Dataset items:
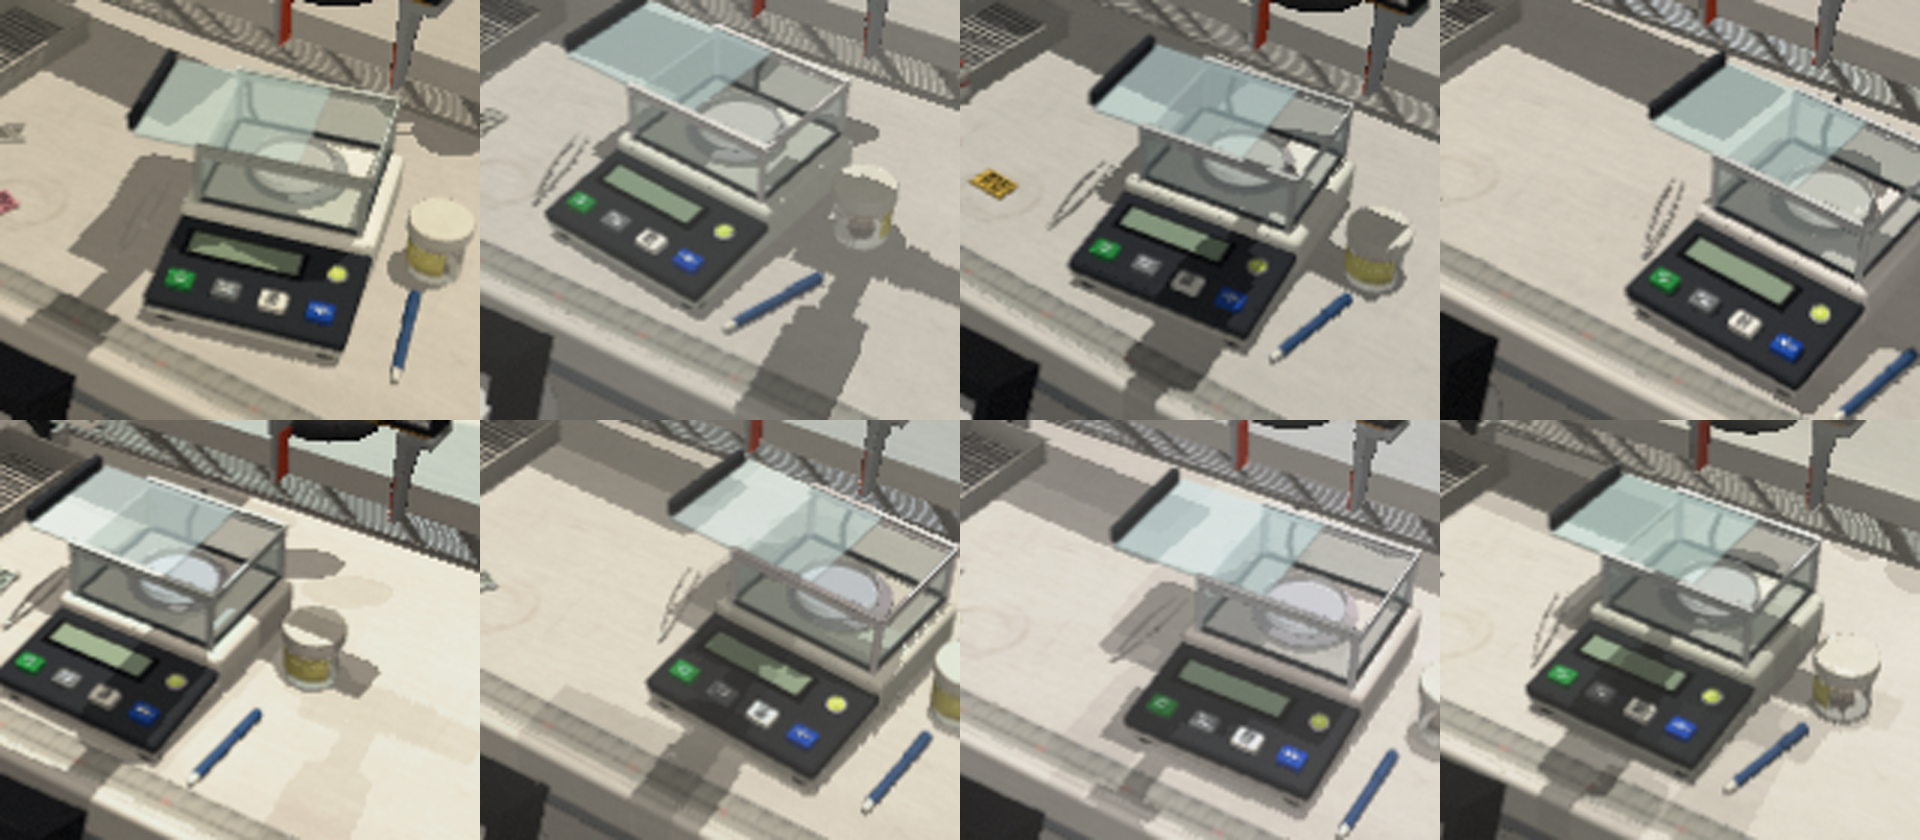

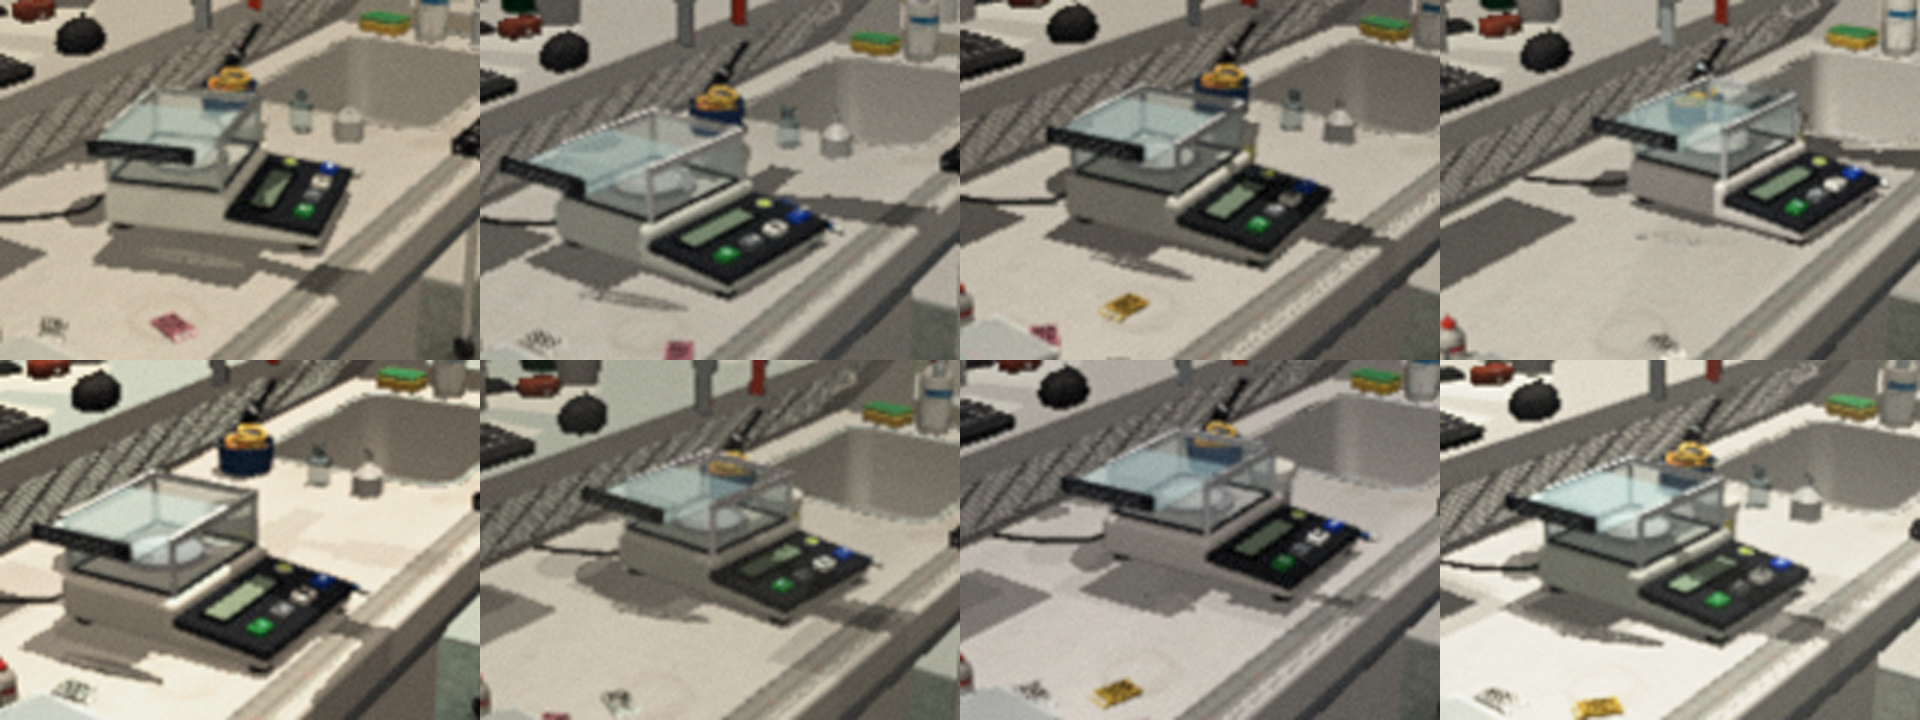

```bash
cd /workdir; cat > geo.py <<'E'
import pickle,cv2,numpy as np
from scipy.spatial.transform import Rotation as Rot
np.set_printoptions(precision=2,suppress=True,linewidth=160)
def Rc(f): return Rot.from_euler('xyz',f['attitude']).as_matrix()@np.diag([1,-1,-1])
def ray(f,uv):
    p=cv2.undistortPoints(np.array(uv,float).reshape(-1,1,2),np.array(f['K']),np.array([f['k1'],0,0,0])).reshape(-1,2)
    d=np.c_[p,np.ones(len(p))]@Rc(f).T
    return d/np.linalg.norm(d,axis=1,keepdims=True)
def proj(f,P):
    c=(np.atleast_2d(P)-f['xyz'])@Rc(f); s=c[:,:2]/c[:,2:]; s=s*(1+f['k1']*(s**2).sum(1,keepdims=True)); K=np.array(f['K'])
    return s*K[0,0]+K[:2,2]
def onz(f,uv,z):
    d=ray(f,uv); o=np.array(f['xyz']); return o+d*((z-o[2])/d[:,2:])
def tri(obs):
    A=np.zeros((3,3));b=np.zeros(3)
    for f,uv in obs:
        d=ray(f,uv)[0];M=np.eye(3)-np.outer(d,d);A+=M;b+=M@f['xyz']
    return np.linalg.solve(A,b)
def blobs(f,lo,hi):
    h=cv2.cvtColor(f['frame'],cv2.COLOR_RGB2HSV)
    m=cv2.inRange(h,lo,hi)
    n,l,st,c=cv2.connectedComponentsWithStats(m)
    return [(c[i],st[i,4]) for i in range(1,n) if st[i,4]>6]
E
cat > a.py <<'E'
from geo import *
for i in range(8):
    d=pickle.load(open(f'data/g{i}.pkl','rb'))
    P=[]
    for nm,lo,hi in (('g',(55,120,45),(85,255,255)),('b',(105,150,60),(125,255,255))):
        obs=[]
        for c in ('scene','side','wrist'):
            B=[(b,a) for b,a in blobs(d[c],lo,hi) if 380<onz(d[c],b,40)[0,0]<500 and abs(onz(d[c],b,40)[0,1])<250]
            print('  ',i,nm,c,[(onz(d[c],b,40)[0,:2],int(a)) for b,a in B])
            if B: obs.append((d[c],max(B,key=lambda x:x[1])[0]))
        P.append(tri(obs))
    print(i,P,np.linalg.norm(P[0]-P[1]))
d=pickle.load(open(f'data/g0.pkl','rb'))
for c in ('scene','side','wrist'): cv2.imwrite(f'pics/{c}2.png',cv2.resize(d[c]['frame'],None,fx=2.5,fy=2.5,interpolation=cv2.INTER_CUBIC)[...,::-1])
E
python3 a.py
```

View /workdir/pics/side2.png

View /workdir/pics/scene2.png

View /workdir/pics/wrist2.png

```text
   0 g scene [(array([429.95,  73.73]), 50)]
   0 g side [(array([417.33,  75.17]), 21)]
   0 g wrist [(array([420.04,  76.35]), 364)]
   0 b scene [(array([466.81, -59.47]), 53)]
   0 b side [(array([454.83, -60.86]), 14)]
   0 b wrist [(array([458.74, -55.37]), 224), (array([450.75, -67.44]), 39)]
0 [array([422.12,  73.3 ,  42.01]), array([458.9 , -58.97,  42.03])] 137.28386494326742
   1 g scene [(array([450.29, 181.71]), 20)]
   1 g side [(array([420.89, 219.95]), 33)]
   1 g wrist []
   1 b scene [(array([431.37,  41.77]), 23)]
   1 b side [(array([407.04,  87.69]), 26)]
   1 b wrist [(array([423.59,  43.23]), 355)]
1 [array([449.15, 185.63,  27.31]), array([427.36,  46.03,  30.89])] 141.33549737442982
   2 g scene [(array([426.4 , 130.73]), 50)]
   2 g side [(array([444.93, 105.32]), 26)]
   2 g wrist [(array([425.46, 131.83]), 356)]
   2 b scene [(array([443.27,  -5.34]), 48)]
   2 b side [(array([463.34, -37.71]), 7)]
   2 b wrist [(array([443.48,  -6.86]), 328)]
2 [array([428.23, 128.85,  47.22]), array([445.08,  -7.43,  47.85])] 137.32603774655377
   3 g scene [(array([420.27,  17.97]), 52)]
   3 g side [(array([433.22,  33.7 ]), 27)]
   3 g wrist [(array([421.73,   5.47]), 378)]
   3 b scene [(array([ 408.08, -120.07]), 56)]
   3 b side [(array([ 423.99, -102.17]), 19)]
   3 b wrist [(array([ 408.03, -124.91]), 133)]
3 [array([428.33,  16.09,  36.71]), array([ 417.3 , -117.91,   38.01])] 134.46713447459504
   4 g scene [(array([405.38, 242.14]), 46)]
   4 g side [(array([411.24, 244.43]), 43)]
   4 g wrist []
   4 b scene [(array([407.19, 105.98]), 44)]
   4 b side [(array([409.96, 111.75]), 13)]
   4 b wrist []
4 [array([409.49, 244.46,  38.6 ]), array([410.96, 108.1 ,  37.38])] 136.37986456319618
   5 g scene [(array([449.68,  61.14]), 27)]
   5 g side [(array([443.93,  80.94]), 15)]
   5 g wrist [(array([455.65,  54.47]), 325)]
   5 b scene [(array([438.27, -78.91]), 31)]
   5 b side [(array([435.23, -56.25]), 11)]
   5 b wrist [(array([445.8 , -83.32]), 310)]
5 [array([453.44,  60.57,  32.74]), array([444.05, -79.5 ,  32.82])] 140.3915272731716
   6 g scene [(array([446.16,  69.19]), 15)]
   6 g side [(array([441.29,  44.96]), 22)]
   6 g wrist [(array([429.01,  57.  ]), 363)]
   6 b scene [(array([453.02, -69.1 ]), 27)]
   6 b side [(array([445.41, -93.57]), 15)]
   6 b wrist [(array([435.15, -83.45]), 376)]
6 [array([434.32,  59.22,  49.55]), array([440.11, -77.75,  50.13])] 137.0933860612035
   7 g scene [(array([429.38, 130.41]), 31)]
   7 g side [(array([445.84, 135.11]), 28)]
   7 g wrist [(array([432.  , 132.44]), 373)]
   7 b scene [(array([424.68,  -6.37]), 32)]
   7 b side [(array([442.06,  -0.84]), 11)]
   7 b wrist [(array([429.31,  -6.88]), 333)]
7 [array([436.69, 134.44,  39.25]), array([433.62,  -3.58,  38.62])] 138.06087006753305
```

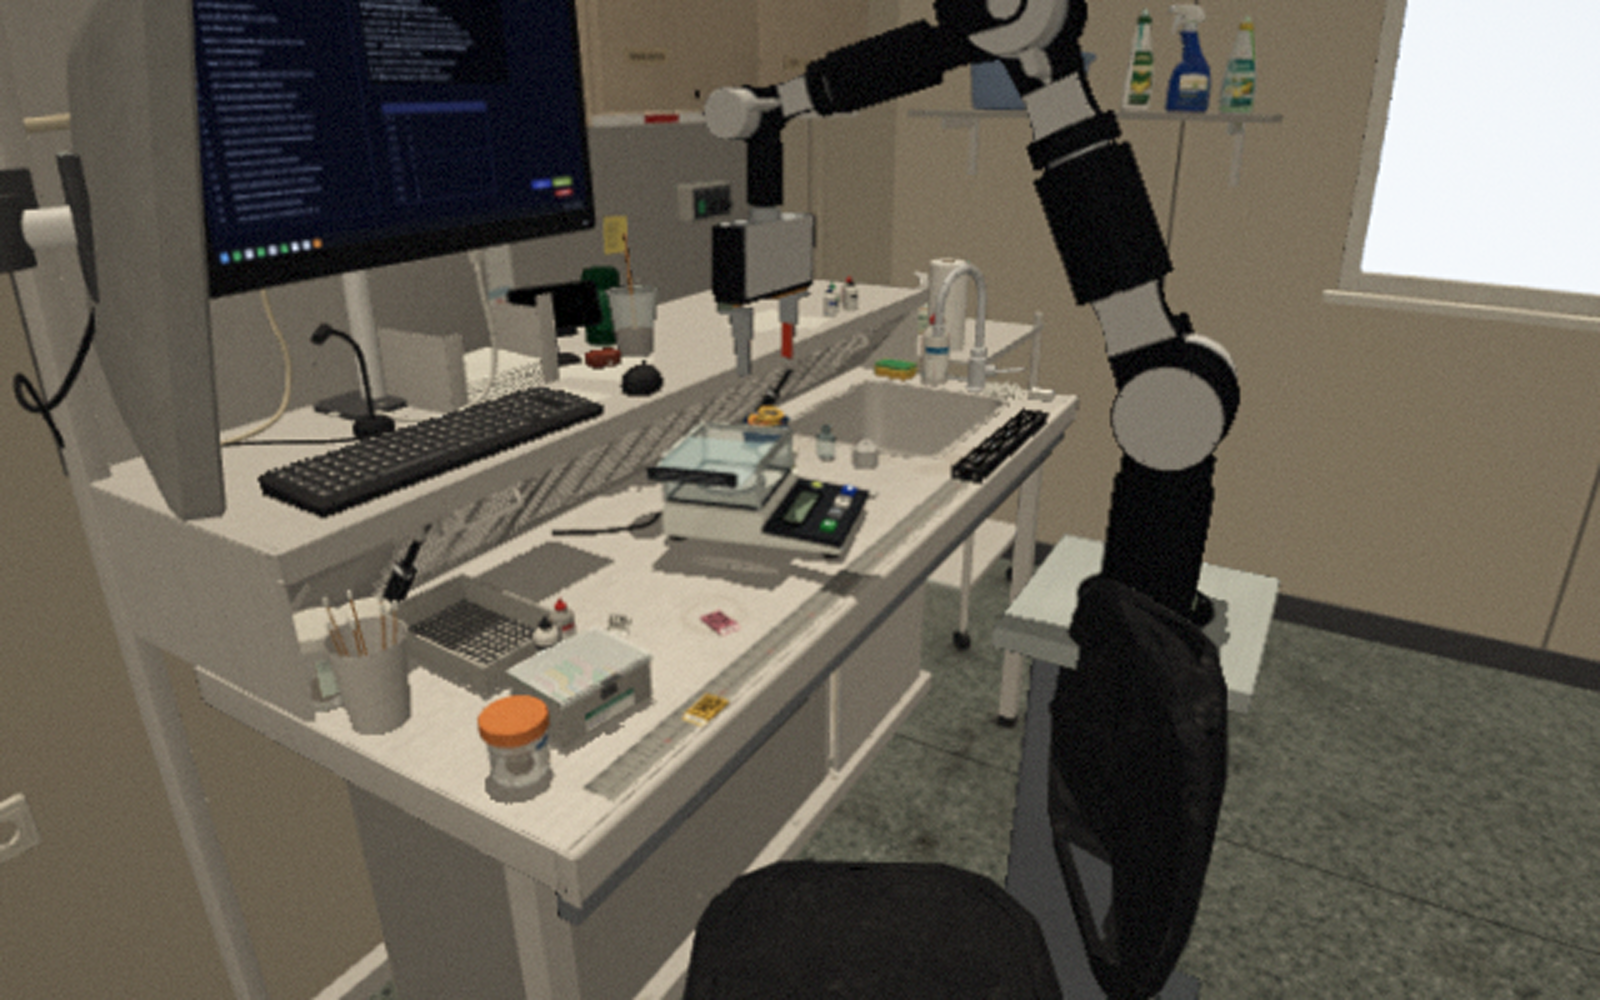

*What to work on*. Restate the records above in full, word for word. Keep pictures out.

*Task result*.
```bash
cd /workdir; cat > geo.py <<'E'
import pickle,cv2,numpy as np
from scipy.spatial.transform import Rotation as Rot
np.set_printoptions(precision=2,suppress=True,linewidth=160)
def Rc(f): return Rot.from_euler('xyz',f['attitude']).as_matrix()@np.diag([1,-1,-1])
def ray(f,uv):
    p=cv2.undistortPoints(np.array(uv,float).reshape(-1,1,2),np.array(f['K']),np.array([f['k1'],0,0,0])).reshape(-1,2)
    d=np.c_[p,np.ones(len(p))]@Rc(f).T
    return d/np.linalg.norm(d,axis=1,keepdims=True)
def proj(f,P):
    c=(np.atleast_2d(P)-f['xyz'])@Rc(f); s=c[:,:2]/c[:,2:]; s=s*(1+f['k1']*(s**2).sum(1,keepdims=True)); K=np.array(f['K'])
    return s*K[0,0]+K[:2,2]
def onz(f,uv,z):
    d=ray(f,uv); o=np.array(f['xyz']); return o+d*((z-o[2])/d[:,2:])
def tri(obs):
    A=np.zeros((3,3));b=np.zeros(3)
    for f,uv in obs:
        d=ray(f,uv)[0];M=np.eye(3)-np.outer(d,d);A+=M;b+=M@f['xyz']
    return np.linalg.solve(A,b)
def blobs(f,lo,hi):
    h=cv2.cvtColor(f['frame'],cv2.COLOR_RGB2HSV)
    m=cv2.inRange(h,lo,hi)
    n,l,st,c=cv2.connectedComponentsWithStats(m)
    return [(c[i],st[i,4]) for i in range(1,n) if st[i,4]>6]
E
cat > a.py <<'E'
from geo import *
for i in range(8):
    d=pickle.load(open(f'data/g{i}.pkl','rb'))
    P=[]
    for nm,lo,hi in (('g',(55,120,45),(85,255,255)),('b',(105,150,60),(125,255,255))):
        obs=[]
        for c in ('scene','side','wrist'):
            B=[(b,a) for b,a in blobs(d[c],lo,hi) if 380<onz(d[c],b,40)[0,0]<500 and abs(onz(d[c],b,40)[0,1])<250]
            print('  ',i,nm,c,[(onz(d[c],b,40)[0,:2],int(a)) for b,a in B])
            if B: obs.append((d[c],max(B,key=lambda x:x[1])[0]))
        P.append(tri(obs))
    print(i,P,np.linalg.norm(P[0]-P[1]))
d=pickle.load(open(f'data/g0.pkl','rb'))
for c in ('scene','side','wrist'): cv2.imwrite(f'pics/{c}2.png',cv2.resize(d[c]['frame'],None,fx=2.5,fy=2.5,interpolation=cv2.INTER_CUBIC)[...,::-1])
E
python3 a.py
```

View /workdir/pics/side2.png

View /workdir/pics/scene2.png

View /workdir/pics/wrist2.png

```text
   0 g scene [(array([429.95,  73.73]), 50)]
   0 g side [(array([417.33,  75.17]), 21)]
   0 g wrist [(array([420.04,  76.35]), 364)]
   0 b scene [(array([466.81, -59.47]), 53)]
   0 b side [(array([454.83, -60.86]), 14)]
   0 b wrist [(array([458.74, -55.37]), 224), (array([450.75, -67.44]), 39)]
0 [array([422.12,  73.3 ,  42.01]), array([458.9 , -58.97,  42.03])] 137.28386494326742
   1 g scene [(array([450.29, 181.71]), 20)]
   1 g side [(array([420.89, 219.95]), 33)]
   1 g wrist []
   1 b scene [(array([431.37,  41.77]), 23)]
   1 b side [(array([407.04,  87.69]), 26)]
   1 b wrist [(array([423.59,  43.23]), 355)]
1 [array([449.15, 185.63,  27.31]), array([427.36,  46.03,  30.89])] 141.33549737442982
   2 g scene [(array([426.4 , 130.73]), 50)]
   2 g side [(array([444.93, 105.32]), 26)]
   2 g wrist [(array([425.46, 131.83]), 356)]
   2 b scene [(array([443.27,  -5.34]), 48)]
   2 b side [(array([463.34, -37.71]), 7)]
   2 b wrist [(array([443.48,  -6.86]), 328)]
2 [array([428.23, 128.85,  47.22]), array([445.08,  -7.43,  47.85])] 137.32603774655377
   3 g scene [(array([420.27,  17.97]), 52)]
   3 g side [(array([433.22,  33.7 ]), 27)]
   3 g wrist [(array([421.73,   5.47]), 378)]
   3 b scene [(array([ 408.08, -120.07]), 56)]
   3 b side [(array([ 423.99, -102.17]), 19)]
   3 b wrist [(array([ 408.03, -124.91]), 133)]
3 [array([428.33,  16.09,  36.71]), array([ 417.3 , -117.91,   38.01])] 134.46713447459504
   4 g scene [(array([405.38, 242.14]), 46)]
   4 g side [(array([411.24, 244.43]), 43)]
   4 g wrist []
   4 b scene [(array([407.19, 105.98]), 44)]
   4 b side [(array([409.96, 111.75]), 13)]
   4 b wrist []
4 [array([409.49, 244.46,  38.6 ]), array([410.96, 108.1 ,  37.38])] 136.37986456319618
   5 g scene [(array([449.68,  61.14]), 27)]
   5 g side [(array([443.93,  80.94]), 15)]
   5 g wrist [(array([455.65,  54.47]), 325)]
   5 b scene [(array([438.27, -78.91]), 31)]
   5 b side [(array([435.23, -56.25]), 11)]
   5 b wrist [(array([445.8 , -83.32]), 310)]
5 [array([453.44,  60.57,  32.74]), array([444.05, -79.5 ,  32.82])] 140.3915272731716
   6 g scene [(array([446.16,  69.19]), 15)]
   6 g side [(array([441.29,  44.96]), 22)]
   6 g wrist [(array([429.01,  57.  ]), 363)]
   6 b scene [(array([453.02, -69.1 ]), 27)]
   6 b side [(array([445.41, -93.57]), 15)]
   6 b wrist [(array([435.15, -83.45]), 376)]
6 [array([434.32,  59.22,  49.55]), array([440.11, -77.75,  50.13])] 137.0933860612035
   7 g scene [(array([429.38, 130.41]), 31)]
   7 g side [(array([445.84, 135.11]), 28)]
   7 g wrist [(array([432.  , 132.44]), 373)]
   7 b scene [(array([424.68,  -6.37]), 32)]
   7 b side [(array([442.06,  -0.84]), 11)]
   7 b wrist [(array([429.31,  -6.88]), 333)]
7 [array([436.69, 134.44,  39.25]), array([433.62,  -3.58,  38.62])] 138.06087006753305
```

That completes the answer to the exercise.